Его голосъ зазвучалъ даже грозно. Василій Петровичъ потрясалъ въ воздухѣ этимъ лоскуткомъ бумаги.
— Что дѣлать? Есть люди, которые во всемъ видятъ только одну грязь. Это потому, что они сами грязь. Пусть же знаетъ авторъ этого письма, этого гнуснаго пасквиля, что я его презираю, что ему не удалось пробудить во мнѣ гнусныхъ подозрѣній, что я плюю на него, какъ плюютъ на пасквилянтовъ. Вотъ!
Василій Петровичъ разорвалъ въ мелкіе клочки письмо и выбѣжалъ прежде, чѣмъ мы, пораженные такой рѣзкой, несвойственной ему выходкой, успѣли опомниться.
Я нашелъ его въ передней. Онъ сидѣлъ въ уголкѣ за шинелями и всхлипывалъ. По его блѣднымъ щекамъ текли слезы.
— Какіе есть скверпые люди на свѣтѣ…
Больше онъ никогда не приглашалъ насъ къ себѣ.
Такъ жилъ этотъ совершеннѣйшій идіотъ, работая какъ волъ, потѣшая всю канцелярію и пользуясь безмятежнымъ счастьемъ, ни о чемъ не догадываясь.
Онъ умеръ такъ же тихо, какъ жилъ.
Онъ былъ очень истощенъ усиленными занятіями, простудился и недолго боролся со смертью.
Онъ умеръ, благословляя чужихъ дѣтей, благодаря жену за счастье, которымъ она дарила… другого, пожимая руку предателя.
Онъ умеръ, какъ жилъ, какъ дай Богъ жить и умереть каждому: окруженный «своими» дѣтьми, «вѣрной» женой, «преданнымъ» другомъ.
Умирая, онъ смотрѣлъ на нихъ взглядомъ, полнымъ любви и благодарности, и шепталъ имъ:
— Благодаря вамъ, я былъ счастливъ!
И онъ, несомнѣнно, былъ счастливъ.
Тихое облачко грусти пробѣжало по лицамъ.

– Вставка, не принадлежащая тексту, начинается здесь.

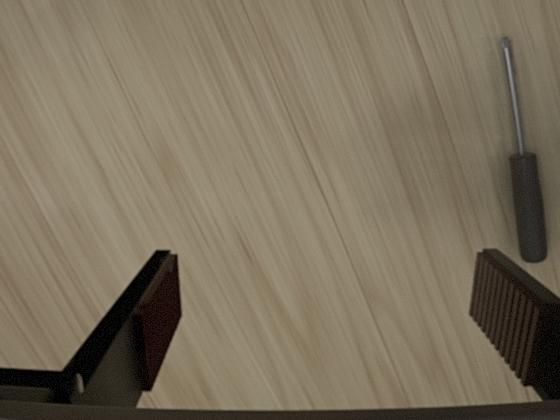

— Счастье, это — не знать! — сказалъ одинъ.
— Счастье, это — не догадываться! — сказалъ другой.
— Счастье, это — вѣрить! — сказалъ Петръ Ивановичъ, наклонный къ возвышенному образу мыслей.
А Ѳома Ѳомичъ, болѣе наклонный къ скептицизму, замѣтилъ:
— Счастье, это — кушанье для дураковъ! Умнымъ людямъ рѣдко приходится отвѣдать этого блюда.